To a certain extent, the ruling is unremarkable in that generally, courts are willing to enforce the provisions of employer electronic communications policies according to their terms. In this case the employer’s employee handbook contained an electronic communication policy that stated, among other things, that “e-mail and voice mail messages, internet use and communication and computer files … are not to be considered private or personal to any individual employee.”
In a number of cases, the communications at issue have involved attorney-client communications. Stengart v. Loving Care Agency cites two such cases, which reached opposite results on whether the privilege was waived. Compare Long v. Marubeni Am. Corp., 2006 U.S. Dist. LEXIS 76594 (S.D.N.Y. 2006) (holding that there was a waiver) with National Economic Research Associates v. Evans, 21 Mass. L. Rep. 337 (Sup. Ct. 2006) (holding that the privilege is not waived where the employer’s communication policy does not warn employees that communications via Web-based e-mail accounts are recoverable).
The issue of waiver of privilege was also addressed in In re Asia Global Crossing, 322 B.R. 247 (Bankr. S.D.N.Y. 2005) (privilege was held not waived where existence of a communications policy providing notice of employer surveillance of e-mails was not adequately established). The waiver issue was also addressed in a case involving spousal privilege, Sprenger v. The Rector and Board of Visitors of Virginia Tech, (W.D. Va. June 17, 2008) (ordering a hearing to determine whether, e.g., the employer’s communications policy was adequately disseminated to employees, whether employees were aware of the policy, and whether it was regularly enforced).
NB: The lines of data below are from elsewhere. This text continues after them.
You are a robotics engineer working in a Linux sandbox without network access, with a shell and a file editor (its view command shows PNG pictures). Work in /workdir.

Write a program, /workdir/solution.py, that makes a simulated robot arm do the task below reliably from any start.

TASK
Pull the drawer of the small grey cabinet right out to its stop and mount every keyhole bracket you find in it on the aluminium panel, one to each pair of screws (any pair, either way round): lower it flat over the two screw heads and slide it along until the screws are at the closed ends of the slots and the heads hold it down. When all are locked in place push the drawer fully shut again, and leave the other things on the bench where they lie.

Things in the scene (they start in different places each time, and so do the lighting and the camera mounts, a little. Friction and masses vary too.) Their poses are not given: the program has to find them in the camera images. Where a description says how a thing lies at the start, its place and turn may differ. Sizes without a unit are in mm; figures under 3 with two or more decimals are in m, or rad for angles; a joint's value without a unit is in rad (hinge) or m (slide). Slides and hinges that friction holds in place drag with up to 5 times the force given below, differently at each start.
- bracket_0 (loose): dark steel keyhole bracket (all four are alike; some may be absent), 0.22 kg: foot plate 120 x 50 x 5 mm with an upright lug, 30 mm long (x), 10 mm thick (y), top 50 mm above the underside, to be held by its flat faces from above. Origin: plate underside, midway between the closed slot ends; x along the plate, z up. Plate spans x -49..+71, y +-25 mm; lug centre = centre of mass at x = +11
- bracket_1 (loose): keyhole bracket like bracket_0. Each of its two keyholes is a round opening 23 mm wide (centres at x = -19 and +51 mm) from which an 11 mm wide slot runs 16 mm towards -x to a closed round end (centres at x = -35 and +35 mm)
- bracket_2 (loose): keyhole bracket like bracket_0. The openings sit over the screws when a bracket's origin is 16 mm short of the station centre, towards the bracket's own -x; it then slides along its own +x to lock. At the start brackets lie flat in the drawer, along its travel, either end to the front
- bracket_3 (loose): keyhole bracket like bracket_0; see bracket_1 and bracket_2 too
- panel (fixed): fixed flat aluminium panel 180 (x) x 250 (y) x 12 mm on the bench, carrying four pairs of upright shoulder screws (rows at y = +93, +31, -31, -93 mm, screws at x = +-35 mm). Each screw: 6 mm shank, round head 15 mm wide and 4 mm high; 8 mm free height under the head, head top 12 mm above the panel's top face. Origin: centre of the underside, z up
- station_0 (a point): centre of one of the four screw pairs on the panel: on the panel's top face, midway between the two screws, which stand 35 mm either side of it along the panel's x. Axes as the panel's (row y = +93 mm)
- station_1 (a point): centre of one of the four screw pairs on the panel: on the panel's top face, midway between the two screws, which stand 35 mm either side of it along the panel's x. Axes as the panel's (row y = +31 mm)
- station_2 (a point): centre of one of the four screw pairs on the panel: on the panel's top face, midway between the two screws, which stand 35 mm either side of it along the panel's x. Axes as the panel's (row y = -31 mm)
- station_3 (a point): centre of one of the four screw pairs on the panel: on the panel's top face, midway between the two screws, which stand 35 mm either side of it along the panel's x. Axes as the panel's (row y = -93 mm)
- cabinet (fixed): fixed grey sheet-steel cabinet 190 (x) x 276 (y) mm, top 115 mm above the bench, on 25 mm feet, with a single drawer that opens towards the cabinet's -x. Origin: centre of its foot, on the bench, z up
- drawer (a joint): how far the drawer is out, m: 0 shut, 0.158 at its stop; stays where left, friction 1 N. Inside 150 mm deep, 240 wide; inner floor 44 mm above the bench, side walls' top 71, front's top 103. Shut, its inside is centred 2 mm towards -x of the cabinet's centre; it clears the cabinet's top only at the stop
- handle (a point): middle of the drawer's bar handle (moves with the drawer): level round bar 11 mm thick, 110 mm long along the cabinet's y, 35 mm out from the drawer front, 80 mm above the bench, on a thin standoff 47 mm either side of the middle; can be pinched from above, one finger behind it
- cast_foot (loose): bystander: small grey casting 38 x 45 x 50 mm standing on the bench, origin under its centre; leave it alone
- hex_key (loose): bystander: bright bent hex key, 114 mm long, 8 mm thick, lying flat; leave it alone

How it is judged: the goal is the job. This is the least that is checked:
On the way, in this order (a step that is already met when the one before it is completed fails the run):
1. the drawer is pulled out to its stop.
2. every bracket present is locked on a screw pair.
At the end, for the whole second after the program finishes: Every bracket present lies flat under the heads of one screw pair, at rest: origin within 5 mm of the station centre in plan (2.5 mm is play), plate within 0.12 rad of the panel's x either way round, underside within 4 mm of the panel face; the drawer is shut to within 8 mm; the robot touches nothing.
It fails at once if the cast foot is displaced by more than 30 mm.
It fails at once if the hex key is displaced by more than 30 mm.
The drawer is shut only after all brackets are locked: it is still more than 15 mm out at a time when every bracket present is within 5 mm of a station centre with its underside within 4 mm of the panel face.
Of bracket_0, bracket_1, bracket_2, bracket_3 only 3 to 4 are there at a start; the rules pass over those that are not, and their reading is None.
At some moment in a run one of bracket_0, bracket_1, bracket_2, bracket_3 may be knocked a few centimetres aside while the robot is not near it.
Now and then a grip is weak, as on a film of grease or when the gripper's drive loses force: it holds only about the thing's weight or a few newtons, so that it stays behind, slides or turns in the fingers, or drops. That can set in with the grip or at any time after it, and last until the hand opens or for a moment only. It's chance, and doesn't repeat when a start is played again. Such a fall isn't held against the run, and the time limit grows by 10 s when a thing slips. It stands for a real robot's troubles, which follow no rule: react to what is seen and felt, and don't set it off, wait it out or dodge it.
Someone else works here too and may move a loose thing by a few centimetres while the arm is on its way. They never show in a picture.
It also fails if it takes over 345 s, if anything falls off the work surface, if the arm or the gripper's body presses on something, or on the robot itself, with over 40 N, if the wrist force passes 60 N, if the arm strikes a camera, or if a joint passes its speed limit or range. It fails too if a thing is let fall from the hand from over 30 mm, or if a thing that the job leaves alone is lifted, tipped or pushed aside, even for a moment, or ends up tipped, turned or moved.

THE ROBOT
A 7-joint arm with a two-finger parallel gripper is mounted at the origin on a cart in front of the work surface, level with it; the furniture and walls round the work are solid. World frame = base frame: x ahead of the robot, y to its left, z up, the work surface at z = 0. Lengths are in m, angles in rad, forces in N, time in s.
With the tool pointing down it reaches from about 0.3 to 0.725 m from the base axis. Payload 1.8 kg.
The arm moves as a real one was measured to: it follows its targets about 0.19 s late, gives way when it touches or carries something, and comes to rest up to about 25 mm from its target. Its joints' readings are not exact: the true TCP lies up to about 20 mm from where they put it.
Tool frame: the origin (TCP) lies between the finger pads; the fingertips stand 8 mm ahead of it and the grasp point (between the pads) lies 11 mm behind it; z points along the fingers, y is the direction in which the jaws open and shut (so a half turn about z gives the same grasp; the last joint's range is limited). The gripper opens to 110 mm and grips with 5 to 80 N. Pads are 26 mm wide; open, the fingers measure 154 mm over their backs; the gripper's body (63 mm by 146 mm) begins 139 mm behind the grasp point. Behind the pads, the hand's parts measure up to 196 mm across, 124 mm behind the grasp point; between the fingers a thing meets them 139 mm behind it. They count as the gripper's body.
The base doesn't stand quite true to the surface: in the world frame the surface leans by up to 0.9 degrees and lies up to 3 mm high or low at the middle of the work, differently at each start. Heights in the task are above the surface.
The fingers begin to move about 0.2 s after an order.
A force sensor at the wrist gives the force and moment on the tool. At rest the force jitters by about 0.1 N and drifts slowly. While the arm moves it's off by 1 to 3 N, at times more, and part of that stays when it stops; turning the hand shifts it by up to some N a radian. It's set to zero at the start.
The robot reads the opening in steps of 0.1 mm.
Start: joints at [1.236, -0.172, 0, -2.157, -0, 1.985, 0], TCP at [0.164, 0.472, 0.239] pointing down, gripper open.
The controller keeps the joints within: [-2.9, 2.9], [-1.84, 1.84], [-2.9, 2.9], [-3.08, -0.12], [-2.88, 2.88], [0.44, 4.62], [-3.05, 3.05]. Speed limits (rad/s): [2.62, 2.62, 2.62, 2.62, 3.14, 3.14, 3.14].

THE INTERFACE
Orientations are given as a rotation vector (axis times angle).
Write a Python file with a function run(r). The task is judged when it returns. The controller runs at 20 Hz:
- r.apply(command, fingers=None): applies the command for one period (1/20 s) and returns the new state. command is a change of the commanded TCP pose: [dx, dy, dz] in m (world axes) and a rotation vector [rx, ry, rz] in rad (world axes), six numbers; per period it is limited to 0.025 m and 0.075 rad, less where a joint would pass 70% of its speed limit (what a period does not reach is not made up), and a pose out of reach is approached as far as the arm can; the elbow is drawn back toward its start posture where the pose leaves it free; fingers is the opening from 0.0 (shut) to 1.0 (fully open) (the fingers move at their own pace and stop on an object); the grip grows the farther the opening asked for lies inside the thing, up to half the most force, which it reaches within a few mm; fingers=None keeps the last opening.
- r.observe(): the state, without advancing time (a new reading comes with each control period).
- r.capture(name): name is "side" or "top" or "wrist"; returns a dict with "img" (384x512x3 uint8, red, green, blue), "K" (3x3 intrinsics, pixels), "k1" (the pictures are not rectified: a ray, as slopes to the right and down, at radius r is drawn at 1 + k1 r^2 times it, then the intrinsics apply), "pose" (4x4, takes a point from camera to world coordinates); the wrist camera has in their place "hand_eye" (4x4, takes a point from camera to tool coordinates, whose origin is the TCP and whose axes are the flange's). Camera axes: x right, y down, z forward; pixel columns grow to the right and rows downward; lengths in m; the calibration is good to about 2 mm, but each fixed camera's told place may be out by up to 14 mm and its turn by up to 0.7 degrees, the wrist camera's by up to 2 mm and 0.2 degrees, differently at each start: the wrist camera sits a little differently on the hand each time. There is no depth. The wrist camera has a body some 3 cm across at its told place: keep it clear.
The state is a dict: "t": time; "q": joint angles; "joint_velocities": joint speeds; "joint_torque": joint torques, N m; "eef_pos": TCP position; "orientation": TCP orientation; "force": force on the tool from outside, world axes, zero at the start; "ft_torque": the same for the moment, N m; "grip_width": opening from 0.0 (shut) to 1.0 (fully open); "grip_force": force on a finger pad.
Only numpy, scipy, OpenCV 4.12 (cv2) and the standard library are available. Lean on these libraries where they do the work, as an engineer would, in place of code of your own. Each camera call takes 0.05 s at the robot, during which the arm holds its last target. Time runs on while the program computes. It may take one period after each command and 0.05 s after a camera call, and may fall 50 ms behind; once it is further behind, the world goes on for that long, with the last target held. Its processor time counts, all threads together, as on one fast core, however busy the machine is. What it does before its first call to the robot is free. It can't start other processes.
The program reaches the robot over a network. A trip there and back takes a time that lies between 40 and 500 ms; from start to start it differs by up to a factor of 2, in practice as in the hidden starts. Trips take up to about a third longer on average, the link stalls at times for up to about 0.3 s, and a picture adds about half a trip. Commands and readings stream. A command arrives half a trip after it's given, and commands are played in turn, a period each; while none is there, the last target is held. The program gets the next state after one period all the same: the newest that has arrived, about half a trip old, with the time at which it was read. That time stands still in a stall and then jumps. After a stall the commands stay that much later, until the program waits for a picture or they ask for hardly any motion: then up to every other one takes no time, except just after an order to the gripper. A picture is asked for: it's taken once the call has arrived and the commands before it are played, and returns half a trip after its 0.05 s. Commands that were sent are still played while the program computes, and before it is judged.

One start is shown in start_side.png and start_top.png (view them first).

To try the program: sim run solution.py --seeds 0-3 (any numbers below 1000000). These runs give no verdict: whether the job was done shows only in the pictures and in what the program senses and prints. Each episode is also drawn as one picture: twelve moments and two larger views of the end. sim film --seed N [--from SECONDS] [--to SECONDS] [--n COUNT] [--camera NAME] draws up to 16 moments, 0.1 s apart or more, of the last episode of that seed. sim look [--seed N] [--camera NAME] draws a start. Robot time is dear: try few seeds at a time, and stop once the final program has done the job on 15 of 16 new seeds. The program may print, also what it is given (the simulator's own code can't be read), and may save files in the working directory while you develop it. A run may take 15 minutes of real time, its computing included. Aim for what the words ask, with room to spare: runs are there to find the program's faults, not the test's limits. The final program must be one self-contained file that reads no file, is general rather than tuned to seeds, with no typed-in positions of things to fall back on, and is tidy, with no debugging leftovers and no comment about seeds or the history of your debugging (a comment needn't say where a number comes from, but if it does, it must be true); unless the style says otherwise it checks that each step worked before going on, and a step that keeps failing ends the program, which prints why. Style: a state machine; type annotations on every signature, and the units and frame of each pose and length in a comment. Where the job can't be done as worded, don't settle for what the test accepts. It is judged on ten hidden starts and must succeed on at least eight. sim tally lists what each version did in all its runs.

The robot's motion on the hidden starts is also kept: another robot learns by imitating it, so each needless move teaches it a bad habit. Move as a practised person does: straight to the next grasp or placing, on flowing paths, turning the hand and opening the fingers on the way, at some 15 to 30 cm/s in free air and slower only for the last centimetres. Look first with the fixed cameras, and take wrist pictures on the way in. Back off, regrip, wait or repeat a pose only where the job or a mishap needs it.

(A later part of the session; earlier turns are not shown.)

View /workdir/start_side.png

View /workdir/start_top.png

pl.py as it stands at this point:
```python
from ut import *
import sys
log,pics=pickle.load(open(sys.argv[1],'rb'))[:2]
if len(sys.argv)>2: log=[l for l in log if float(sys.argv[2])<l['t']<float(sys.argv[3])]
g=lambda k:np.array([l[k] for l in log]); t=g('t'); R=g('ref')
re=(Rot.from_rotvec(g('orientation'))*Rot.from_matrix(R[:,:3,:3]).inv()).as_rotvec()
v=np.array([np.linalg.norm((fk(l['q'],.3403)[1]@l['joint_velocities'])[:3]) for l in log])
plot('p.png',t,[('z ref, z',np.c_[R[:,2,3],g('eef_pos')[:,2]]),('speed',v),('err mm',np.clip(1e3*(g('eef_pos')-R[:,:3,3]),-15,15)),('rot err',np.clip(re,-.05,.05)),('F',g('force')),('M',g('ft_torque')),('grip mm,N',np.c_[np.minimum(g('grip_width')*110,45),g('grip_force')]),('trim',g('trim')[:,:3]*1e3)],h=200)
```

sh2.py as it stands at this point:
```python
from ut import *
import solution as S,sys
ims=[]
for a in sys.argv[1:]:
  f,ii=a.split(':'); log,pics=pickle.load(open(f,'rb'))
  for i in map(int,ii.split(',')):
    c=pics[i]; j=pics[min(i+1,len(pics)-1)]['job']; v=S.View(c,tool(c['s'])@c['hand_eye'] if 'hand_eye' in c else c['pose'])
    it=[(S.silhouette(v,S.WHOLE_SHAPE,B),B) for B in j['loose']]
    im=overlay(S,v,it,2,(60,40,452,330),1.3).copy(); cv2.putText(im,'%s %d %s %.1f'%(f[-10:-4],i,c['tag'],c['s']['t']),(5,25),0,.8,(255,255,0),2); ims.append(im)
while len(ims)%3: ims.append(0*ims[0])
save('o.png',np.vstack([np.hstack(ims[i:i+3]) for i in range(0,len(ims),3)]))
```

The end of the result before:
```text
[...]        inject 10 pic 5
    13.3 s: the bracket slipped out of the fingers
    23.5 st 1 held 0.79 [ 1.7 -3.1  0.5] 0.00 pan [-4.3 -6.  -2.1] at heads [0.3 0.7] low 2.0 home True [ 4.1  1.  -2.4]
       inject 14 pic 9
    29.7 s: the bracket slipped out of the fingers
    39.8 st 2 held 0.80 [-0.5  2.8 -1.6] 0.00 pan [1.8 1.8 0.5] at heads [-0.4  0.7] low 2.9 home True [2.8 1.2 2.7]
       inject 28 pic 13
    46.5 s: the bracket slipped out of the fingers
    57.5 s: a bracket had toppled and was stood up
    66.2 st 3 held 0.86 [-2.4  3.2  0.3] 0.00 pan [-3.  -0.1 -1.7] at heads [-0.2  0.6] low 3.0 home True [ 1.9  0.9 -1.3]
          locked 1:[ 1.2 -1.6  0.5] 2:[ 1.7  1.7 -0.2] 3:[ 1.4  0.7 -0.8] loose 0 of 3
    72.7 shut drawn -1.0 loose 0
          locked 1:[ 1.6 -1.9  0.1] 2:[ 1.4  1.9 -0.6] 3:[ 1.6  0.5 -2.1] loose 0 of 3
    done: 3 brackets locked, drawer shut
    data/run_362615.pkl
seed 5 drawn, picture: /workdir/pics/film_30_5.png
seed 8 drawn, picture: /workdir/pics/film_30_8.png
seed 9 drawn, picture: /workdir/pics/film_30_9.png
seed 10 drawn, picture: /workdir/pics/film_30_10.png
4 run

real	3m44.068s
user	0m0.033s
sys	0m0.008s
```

In Stengart, the court refused to restrain the employer’s counsel from further use of the discovered e-mails. The court concluded that the communications policy covered the use of the employer’s “technology resources” and thus encompassed not only the use of the employer’s e-mail client, but also the use of the employer’s laptop computer and network system to access a personal e-mail account, as well as the company time that the plaintiff used to undertake her communications during business hours:
Consequently, when plaintiff decided to use company time, equipment and resources to communicate with her attorney regarding the terms of her resignation from Loving Care, she proceeded with knowledge that such computer use and communications would not be private or personal to her. Plaintiff took a risk of disclosure of her communications and a risk of waiving the privacy she expected by way of the method she chose to communicate with her attorney. Communication in this format was voluntary on plaintiff’s part. It was chosen over other methods of communication that would not pose the risk of view that plaintiff allowed the employer to have when she used its server and technology. This constitutes a waiver of the attorney client privilege .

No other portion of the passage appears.